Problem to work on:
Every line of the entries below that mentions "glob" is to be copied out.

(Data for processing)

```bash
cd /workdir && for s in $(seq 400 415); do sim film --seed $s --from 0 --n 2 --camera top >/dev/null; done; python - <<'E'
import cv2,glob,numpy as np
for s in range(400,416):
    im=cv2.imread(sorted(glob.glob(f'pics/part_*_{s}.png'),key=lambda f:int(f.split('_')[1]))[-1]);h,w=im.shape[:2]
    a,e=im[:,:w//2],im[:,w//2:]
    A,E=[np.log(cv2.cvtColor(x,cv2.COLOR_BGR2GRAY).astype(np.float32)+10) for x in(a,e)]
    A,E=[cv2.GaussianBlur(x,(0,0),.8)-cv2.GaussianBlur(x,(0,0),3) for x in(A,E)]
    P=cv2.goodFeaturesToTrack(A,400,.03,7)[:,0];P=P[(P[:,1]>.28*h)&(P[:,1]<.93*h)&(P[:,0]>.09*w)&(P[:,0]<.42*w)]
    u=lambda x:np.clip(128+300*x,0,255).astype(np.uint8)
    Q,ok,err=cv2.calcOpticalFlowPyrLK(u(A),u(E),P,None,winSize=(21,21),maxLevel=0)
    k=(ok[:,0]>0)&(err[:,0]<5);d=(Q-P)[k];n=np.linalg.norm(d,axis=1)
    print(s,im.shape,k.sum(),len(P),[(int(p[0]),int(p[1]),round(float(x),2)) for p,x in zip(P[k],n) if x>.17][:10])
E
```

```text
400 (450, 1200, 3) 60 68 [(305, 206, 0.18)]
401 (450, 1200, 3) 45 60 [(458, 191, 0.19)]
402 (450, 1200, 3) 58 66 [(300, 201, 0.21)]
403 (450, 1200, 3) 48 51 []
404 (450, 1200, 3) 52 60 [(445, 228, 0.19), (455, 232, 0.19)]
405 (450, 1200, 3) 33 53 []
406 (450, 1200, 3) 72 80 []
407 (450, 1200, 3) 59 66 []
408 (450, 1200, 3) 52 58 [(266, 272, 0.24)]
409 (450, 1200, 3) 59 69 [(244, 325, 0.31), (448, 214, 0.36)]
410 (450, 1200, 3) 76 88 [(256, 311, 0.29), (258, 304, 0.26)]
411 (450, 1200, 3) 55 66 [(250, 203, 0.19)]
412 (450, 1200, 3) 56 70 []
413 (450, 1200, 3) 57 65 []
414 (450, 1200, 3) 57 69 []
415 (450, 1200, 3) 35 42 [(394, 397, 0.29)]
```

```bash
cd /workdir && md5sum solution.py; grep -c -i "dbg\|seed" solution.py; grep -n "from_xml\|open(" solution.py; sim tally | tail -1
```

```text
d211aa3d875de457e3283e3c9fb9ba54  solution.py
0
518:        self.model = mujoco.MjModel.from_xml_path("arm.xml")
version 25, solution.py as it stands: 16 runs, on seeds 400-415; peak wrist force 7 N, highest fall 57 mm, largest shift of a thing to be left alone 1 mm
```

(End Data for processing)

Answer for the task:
import cv2,glob,numpy as np
    im=cv2.imread(sorted(glob.glob(f'pics/part_*_{s}.png'),key=lambda f:int(f.split('_')[1]))[-1]);h,w=im.shape[:2]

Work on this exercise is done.